As for the fans who did make an appearance, maybe they were nostalgic for Mike Glennon’s four starts for the Bears in 2017.

He and the Giants showed up for the apparent purpose of making the home team feel better about itself. The result was a 29-3 Bears’ victory and a game that had the nutritional value of a Pop Tart. There was some meaning to it, though. Its conclusion meant that this nightmare of a season has only one game left.

Coach Matt Nagy would like you to know that his team has fought and cared to the very end, which probably means something somewhere, but not in the standings. The Bears are 6-10, the Giants are 4-12 and thank goodness Sunday is over.

The only way for fans to let Bears ownership know of their displeasure is with empty seats. Sunday’s paid attendance was 59,594 (capacity is 61,500), but the team doesn’t announce no-shows. Make no mistake, though: The McCaskeys surely saw all the gaps and winced.

Unfortunately, the question isn’t whether the family will fire Nagy — Sunday likely was his last game at Soldier Field as Bears head coach. No, the question is whom the McCaskeys will misidentify this time as head coaching material.

While you fans bum out over the historical basis for that truth, remember that the man responsible for hiring Nagy very well could be back for more stellar decision-making in 2022. It’s the same man who brought quarterbacks Glennon and Mitch Trubisky to Chicago in 2017. That’s general manager Ryan Pace. Happy New Year, everybody!

Glennon didn’t complete a pass until the final play of the first quarter Sunday, the Giants’ offensive line being a threat to his life and to his limbs. He completed 4 of 11 passes for 24 yards. He threw two interceptions, lost two fumbles and had a passer rating of 5.3, which sounds more like a bad feels-like temperature.

On the first play from scrimmage, Bears defensive lineman Trevis Gipson violently stripped Glennon of the ball. Teammate Bilal Nichols recovered, ran the ball 12 yards to the New York 2-yard line and the game was over. You think that’s overstatement? Listen, the Giants are so bad that the first whiff of failure was going to do them in. That whiff came 18 seconds into the game.

That’s not how Nagy saw Sunday. He saw the victory as his players caring until it hurt.

“These guys, they deserve to be credited for their ability to fight through some tough times and care,’’ he said. “To come out and play with this effort like they have been doing, this isn’t something that’s just kicked on the last couple weeks; they’ve been playing with this effort all year.’’

Allow me to belabor the bejabbers out of this point: The standings reflect wins, losses and ties. Effort and attitude are not factored into winning percentage.

Lest you think the Bears’ offense suddenly found itself Sunday, just know that Andy Dalton (another Pace signing) had a passer rating of 63.1, which only looks good when compared to Glennon’s. Know that the majority of the Bears’ 29 points were set up by the Bears’ defense. Know that Robert Quinn set the franchise’s single-season record with a sack Sunday. It gave him 18, half a sack more than Richard Dent had in 1984. And know that the Giants allowed a kickoff to stop at their own 2-yard line in the second quarter because returner Pharoh Cooper thought the ball was going into the end zone for a touchback. Um, wrong. That mistake eventually led to a Bears safety.
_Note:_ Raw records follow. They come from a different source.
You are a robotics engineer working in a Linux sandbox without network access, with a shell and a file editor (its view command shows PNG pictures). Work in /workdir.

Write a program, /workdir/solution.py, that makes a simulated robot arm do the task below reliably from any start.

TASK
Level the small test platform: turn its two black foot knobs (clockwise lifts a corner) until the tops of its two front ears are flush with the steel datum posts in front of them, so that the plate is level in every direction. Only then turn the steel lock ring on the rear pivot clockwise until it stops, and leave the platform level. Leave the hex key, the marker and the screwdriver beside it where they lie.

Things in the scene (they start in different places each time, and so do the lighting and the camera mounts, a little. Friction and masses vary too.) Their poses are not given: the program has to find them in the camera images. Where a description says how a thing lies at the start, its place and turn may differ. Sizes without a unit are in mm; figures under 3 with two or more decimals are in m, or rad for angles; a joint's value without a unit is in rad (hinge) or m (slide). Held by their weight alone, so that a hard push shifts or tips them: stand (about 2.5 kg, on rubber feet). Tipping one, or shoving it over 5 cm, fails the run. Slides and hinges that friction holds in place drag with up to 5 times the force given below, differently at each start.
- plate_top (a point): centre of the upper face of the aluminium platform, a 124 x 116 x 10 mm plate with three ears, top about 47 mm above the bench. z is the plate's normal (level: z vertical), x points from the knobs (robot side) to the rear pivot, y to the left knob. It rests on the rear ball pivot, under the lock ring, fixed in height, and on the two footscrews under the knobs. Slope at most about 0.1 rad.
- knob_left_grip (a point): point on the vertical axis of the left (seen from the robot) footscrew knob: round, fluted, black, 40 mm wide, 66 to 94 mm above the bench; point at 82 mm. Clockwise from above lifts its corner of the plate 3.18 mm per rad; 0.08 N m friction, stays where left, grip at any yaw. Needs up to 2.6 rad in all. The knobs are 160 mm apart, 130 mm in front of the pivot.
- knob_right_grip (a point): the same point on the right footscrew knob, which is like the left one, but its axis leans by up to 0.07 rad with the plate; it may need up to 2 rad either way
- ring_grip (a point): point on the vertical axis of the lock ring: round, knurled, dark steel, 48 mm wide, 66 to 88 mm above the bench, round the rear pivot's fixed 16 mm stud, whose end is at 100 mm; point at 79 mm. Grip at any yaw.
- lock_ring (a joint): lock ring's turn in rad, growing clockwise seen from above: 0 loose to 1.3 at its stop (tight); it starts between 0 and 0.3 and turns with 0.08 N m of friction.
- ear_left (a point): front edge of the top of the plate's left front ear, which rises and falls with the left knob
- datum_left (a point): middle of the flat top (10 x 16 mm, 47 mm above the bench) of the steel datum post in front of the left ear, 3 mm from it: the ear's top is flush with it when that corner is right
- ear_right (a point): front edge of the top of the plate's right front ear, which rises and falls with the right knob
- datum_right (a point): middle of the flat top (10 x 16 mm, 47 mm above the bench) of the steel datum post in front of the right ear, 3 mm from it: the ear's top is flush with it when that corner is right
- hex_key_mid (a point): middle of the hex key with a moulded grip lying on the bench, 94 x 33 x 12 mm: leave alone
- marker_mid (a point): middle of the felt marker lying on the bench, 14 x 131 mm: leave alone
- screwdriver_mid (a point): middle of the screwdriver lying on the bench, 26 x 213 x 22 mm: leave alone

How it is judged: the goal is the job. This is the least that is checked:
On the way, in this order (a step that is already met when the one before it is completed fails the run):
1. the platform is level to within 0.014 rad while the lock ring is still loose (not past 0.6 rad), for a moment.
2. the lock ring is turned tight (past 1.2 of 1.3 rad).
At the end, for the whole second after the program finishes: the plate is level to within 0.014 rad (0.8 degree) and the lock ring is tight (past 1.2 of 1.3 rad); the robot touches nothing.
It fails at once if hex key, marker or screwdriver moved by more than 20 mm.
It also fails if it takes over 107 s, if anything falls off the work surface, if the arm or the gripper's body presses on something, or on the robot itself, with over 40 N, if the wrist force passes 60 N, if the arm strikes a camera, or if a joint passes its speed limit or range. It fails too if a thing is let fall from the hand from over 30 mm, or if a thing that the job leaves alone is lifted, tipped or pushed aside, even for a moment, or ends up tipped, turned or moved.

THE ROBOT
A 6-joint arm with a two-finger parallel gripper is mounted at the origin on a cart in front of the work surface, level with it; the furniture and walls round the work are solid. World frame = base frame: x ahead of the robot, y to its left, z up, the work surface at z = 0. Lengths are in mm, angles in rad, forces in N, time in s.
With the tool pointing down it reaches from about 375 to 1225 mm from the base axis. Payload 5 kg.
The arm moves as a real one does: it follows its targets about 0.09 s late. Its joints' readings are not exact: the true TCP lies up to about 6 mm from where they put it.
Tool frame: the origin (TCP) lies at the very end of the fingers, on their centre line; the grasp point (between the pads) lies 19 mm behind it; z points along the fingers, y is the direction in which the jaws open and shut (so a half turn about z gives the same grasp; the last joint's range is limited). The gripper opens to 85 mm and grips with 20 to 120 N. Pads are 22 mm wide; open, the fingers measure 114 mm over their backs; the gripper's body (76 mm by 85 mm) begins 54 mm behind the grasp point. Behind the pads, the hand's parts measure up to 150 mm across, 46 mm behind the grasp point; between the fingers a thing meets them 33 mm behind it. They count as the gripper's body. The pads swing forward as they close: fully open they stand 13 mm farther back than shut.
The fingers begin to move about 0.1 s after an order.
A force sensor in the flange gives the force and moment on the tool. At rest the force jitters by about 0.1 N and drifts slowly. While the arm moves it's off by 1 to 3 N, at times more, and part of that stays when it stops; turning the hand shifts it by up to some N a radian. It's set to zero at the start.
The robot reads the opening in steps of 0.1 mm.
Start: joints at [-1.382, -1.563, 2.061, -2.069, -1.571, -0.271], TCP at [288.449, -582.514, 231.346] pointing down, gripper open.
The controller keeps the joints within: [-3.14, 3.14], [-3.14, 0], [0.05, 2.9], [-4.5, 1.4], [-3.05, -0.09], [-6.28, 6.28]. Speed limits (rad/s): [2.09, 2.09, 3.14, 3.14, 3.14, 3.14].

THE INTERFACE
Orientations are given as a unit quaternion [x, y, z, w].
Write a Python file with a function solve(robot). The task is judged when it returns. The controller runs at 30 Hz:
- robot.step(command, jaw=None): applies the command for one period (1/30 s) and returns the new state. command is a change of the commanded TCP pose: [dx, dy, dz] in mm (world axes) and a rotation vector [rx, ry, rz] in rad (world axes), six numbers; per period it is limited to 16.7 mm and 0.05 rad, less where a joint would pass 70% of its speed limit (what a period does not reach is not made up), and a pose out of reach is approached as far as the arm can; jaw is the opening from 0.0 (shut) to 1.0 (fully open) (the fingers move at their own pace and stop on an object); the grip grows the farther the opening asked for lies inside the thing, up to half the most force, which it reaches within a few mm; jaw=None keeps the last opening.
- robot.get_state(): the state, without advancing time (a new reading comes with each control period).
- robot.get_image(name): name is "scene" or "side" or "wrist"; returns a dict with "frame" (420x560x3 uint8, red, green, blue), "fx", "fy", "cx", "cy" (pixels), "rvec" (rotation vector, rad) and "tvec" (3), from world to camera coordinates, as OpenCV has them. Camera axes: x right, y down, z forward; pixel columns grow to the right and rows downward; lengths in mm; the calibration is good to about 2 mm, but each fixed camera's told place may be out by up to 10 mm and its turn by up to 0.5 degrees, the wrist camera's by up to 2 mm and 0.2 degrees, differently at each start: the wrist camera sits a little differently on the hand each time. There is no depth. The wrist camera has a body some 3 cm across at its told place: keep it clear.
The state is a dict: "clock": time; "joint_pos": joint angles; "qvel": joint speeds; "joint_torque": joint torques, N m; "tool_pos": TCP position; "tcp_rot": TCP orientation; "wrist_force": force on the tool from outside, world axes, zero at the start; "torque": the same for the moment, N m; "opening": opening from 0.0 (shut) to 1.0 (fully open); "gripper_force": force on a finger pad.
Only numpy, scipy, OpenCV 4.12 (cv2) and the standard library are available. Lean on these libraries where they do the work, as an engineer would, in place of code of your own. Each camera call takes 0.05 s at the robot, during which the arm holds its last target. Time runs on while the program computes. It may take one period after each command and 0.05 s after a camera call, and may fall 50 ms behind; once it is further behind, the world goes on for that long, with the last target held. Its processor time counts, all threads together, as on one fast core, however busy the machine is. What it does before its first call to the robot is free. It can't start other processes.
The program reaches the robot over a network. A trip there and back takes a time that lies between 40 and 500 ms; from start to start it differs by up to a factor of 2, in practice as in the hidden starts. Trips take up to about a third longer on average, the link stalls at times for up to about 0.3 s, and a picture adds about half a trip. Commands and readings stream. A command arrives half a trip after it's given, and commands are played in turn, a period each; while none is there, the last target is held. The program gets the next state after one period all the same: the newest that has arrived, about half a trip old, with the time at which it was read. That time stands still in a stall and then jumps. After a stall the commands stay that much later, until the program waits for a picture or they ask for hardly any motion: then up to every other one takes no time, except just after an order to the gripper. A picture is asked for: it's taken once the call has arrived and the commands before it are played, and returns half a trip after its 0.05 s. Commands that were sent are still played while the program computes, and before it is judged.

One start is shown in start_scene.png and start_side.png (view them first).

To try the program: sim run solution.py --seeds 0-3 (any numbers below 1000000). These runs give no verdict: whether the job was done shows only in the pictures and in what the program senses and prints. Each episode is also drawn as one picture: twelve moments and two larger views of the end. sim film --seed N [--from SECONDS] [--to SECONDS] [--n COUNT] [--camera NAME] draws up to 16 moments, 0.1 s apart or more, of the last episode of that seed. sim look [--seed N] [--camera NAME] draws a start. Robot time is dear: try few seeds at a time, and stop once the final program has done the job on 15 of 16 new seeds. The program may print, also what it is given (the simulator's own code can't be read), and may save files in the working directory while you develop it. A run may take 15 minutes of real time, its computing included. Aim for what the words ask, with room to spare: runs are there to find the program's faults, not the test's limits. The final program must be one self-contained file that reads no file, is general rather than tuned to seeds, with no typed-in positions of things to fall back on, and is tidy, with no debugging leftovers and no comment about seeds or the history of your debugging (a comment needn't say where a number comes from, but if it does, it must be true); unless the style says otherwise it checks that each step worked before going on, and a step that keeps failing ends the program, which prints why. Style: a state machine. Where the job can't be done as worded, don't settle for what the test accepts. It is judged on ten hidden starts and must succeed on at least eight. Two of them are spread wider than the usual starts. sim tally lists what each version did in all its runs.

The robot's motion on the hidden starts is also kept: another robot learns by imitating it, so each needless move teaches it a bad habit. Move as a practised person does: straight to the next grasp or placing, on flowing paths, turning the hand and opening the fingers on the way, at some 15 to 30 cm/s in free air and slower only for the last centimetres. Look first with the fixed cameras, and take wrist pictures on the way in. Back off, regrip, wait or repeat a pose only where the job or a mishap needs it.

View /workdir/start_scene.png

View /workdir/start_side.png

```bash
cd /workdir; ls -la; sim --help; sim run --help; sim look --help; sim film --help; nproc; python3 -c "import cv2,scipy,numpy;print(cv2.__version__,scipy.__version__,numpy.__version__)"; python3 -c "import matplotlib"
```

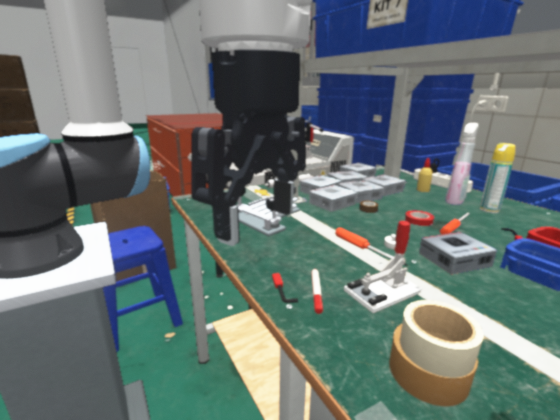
“It was a big win for us,’’ Dalton said.

From the perspective of a team that had lost eight of nine games during one stretch this season, maybe it was a big win. But that’s as damning as anything.

Even CBS knew what it had on its hands. Throughout the game, the announcers chose to sell the viewing audience on the historical bonds between the two teams. The quality of the football would have been an impossible sell. So how about those 1985 Bears? Did you know they beat the Giants in the playoffs that season?
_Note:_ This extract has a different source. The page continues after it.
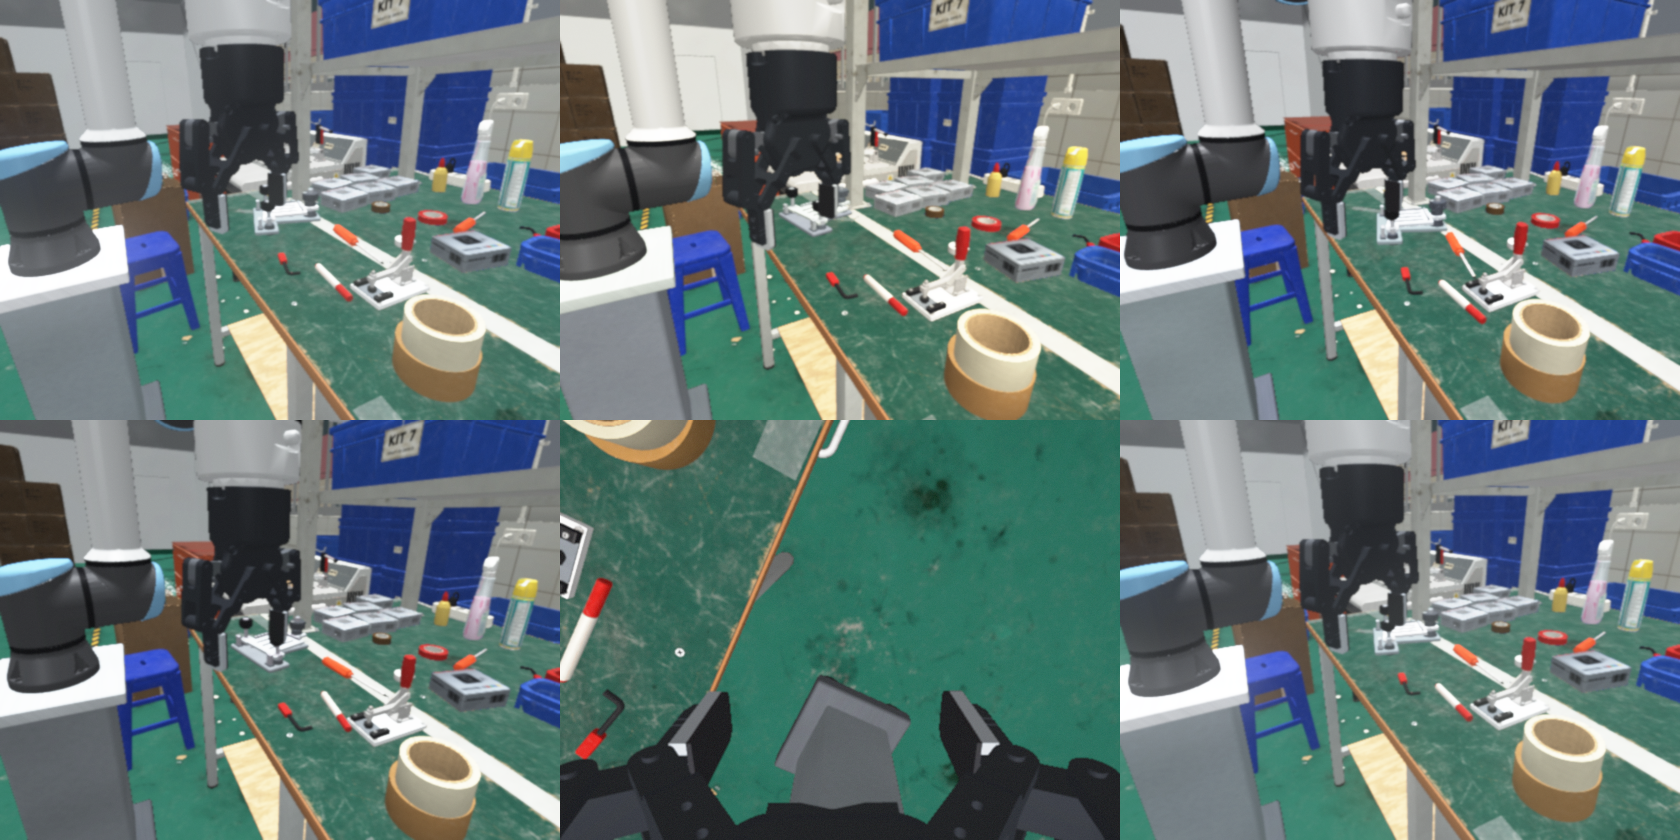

This season will be put out of your misery next week in Minnesota. It can’t come soon enough. Change is on the way but so is uncertainty, with a distinct chance of dread in the forecast. A new coaching staff likely will need to be hired, rookie quarterback Justin Fields probably will have to learn a new system and Pace possibly could be back.

Likely, probably and possibly are not your friends, Bears fans.